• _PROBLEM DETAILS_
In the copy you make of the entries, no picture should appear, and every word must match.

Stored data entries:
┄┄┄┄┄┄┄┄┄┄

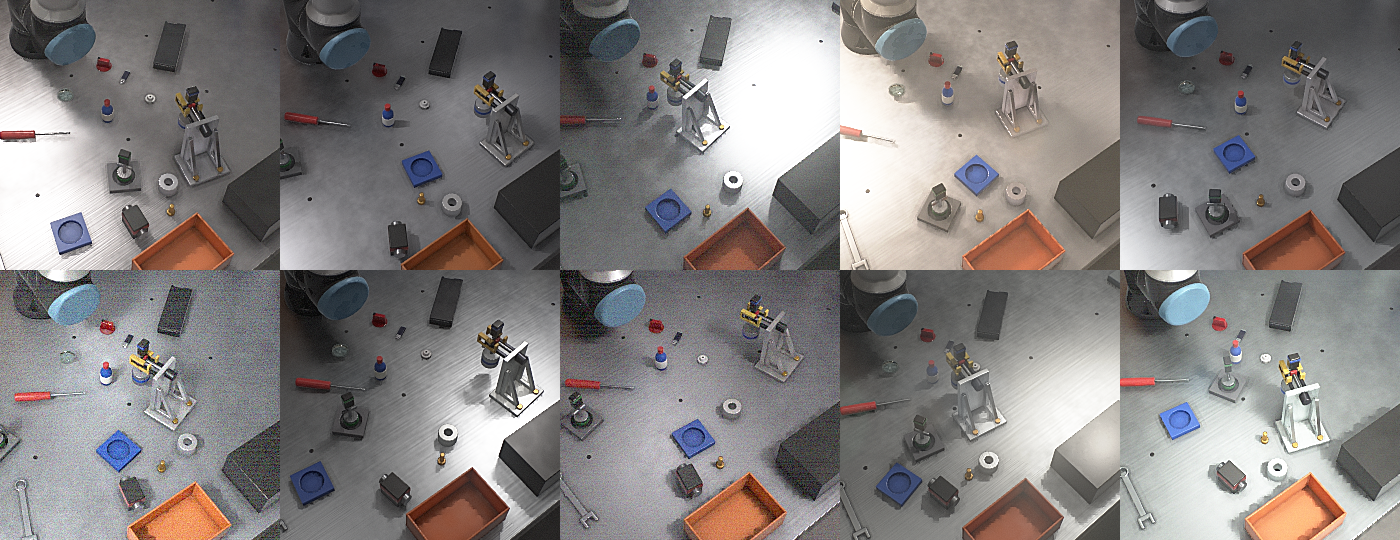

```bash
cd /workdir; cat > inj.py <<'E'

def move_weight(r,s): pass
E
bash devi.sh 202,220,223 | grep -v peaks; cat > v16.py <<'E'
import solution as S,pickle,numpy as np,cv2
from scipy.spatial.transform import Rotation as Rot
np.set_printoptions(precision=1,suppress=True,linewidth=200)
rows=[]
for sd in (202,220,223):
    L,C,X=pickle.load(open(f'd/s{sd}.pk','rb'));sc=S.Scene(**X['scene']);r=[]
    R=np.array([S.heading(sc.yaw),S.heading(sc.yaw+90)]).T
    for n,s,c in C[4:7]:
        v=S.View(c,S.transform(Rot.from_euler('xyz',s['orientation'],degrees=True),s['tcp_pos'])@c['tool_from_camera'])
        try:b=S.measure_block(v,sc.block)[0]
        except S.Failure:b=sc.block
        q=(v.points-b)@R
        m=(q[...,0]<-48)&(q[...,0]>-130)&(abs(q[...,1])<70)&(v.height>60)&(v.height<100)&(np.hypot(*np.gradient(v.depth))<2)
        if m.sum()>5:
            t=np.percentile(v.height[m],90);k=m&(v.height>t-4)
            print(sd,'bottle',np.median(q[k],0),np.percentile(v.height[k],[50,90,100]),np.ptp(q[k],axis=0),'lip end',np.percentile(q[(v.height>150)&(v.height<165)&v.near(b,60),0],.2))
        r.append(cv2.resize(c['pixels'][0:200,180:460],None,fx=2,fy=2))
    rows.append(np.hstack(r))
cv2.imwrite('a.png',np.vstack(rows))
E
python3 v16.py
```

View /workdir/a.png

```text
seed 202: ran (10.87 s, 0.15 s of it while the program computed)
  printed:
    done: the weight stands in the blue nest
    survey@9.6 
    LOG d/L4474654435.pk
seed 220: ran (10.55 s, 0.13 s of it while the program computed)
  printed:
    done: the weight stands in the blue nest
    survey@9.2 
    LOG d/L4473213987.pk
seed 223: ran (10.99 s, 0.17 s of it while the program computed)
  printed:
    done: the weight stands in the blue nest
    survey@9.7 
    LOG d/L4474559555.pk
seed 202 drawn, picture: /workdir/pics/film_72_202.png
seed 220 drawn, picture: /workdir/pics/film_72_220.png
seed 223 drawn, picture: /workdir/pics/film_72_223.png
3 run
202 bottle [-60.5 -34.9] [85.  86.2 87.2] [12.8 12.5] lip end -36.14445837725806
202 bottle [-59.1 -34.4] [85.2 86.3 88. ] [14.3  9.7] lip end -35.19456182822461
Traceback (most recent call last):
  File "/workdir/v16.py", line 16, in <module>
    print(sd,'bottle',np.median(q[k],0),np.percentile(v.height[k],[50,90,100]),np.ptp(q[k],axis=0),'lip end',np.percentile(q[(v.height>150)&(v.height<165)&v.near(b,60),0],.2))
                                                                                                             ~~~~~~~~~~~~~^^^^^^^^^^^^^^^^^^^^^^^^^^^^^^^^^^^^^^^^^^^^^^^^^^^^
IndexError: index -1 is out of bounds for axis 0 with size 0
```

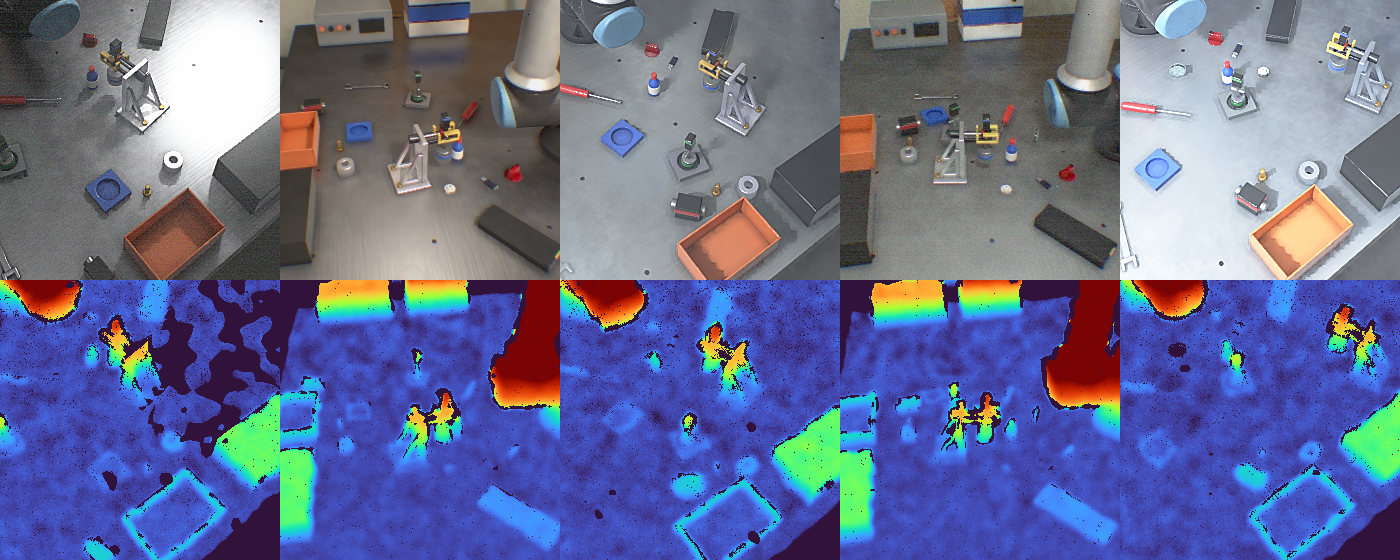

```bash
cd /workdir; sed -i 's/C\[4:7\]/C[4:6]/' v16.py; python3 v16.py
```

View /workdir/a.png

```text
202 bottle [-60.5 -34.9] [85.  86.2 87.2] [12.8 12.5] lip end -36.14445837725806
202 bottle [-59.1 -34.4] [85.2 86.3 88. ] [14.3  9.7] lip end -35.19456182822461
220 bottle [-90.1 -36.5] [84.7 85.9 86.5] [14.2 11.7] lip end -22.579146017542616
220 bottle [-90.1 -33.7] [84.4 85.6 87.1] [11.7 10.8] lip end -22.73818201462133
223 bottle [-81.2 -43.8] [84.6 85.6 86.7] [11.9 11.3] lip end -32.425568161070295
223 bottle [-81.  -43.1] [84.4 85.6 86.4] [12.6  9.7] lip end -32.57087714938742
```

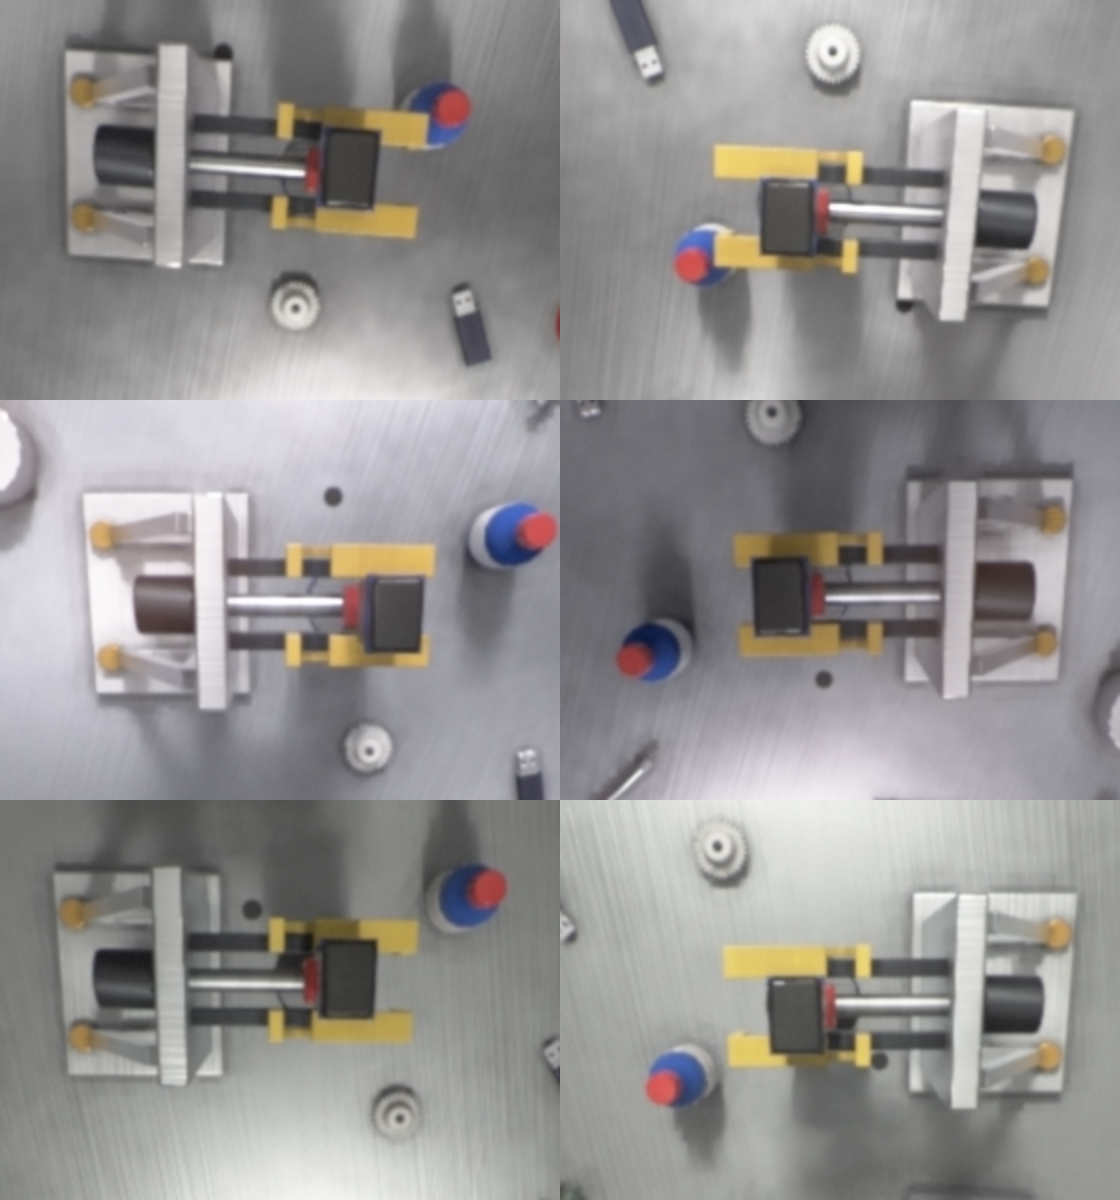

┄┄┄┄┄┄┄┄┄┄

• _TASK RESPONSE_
```bash
cd /workdir; cat > inj.py <<'E'

def move_weight(r,s): pass
E
bash devi.sh 202,220,223 | grep -v peaks; cat > v16.py <<'E'
import solution as S,pickle,numpy as np,cv2
from scipy.spatial.transform import Rotation as Rot
np.set_printoptions(precision=1,suppress=True,linewidth=200)
rows=[]
for sd in (202,220,223):
    L,C,X=pickle.load(open(f'd/s{sd}.pk','rb'));sc=S.Scene(**X['scene']);r=[]
    R=np.array([S.heading(sc.yaw),S.heading(sc.yaw+90)]).T
    for n,s,c in C[4:7]:
        v=S.View(c,S.transform(Rot.from_euler('xyz',s['orientation'],degrees=True),s['tcp_pos'])@c['tool_from_camera'])
        try:b=S.measure_block(v,sc.block)[0]
        except S.Failure:b=sc.block
        q=(v.points-b)@R
        m=(q[...,0]<-48)&(q[...,0]>-130)&(abs(q[...,1])<70)&(v.height>60)&(v.height<100)&(np.hypot(*np.gradient(v.depth))<2)
        if m.sum()>5:
            t=np.percentile(v.height[m],90);k=m&(v.height>t-4)
            print(sd,'bottle',np.median(q[k],0),np.percentile(v.height[k],[50,90,100]),np.ptp(q[k],axis=0),'lip end',np.percentile(q[(v.height>150)&(v.height<165)&v.near(b,60),0],.2))
        r.append(cv2.resize(c['pixels'][0:200,180:460],None,fx=2,fy=2))
    rows.append(np.hstack(r))
cv2.imwrite('a.png',np.vstack(rows))
E
python3 v16.py
```

View /workdir/a.png

```text
seed 202: ran (10.87 s, 0.15 s of it while the program computed)
  printed:
    done: the weight stands in the blue nest
    survey@9.6 
    LOG d/L4474654435.pk
seed 220: ran (10.55 s, 0.13 s of it while the program computed)
  printed:
    done: the weight stands in the blue nest
    survey@9.2 
    LOG d/L4473213987.pk
seed 223: ran (10.99 s, 0.17 s of it while the program computed)
  printed:
    done: the weight stands in the blue nest
    survey@9.7 
    LOG d/L4474559555.pk
seed 202 drawn, picture: /workdir/pics/film_72_202.png
seed 220 drawn, picture: /workdir/pics/film_72_220.png
seed 223 drawn, picture: /workdir/pics/film_72_223.png
3 run
202 bottle [-60.5 -34.9] [85.  86.2 87.2] [12.8 12.5] lip end -36.14445837725806
202 bottle [-59.1 -34.4] [85.2 86.3 88. ] [14.3  9.7] lip end -35.19456182822461
Traceback (most recent call last):
  File "/workdir/v16.py", line 16, in <module>
    print(sd,'bottle',np.median(q[k],0),np.percentile(v.height[k],[50,90,100]),np.ptp(q[k],axis=0),'lip end',np.percentile(q[(v.height>150)&(v.height<165)&v.near(b,60),0],.2))
                                                                                                             ~~~~~~~~~~~~~^^^^^^^^^^^^^^^^^^^^^^^^^^^^^^^^^^^^^^^^^^^^^^^^^^^^
IndexError: index -1 is out of bounds for axis 0 with size 0
```


```bash
cd /workdir; sed -i 's/C\[4:7\]/C[4:6]/' v16.py; python3 v16.py
```

View /workdir/a.png

```text
202 bottle [-60.5 -34.9] [85.  86.2 87.2] [12.8 12.5] lip end -36.14445837725806
202 bottle [-59.1 -34.4] [85.2 86.3 88. ] [14.3  9.7] lip end -35.19456182822461
220 bottle [-90.1 -36.5] [84.7 85.9 86.5] [14.2 11.7] lip end -22.579146017542616
220 bottle [-90.1 -33.7] [84.4 85.6 87.1] [11.7 10.8] lip end -22.73818201462133
223 bottle [-81.2 -43.8] [84.6 85.6 86.7] [11.9 11.3] lip end -32.425568161070295
223 bottle [-81.  -43.1] [84.4 85.6 86.4] [12.6  9.7] lip end -32.57087714938742
```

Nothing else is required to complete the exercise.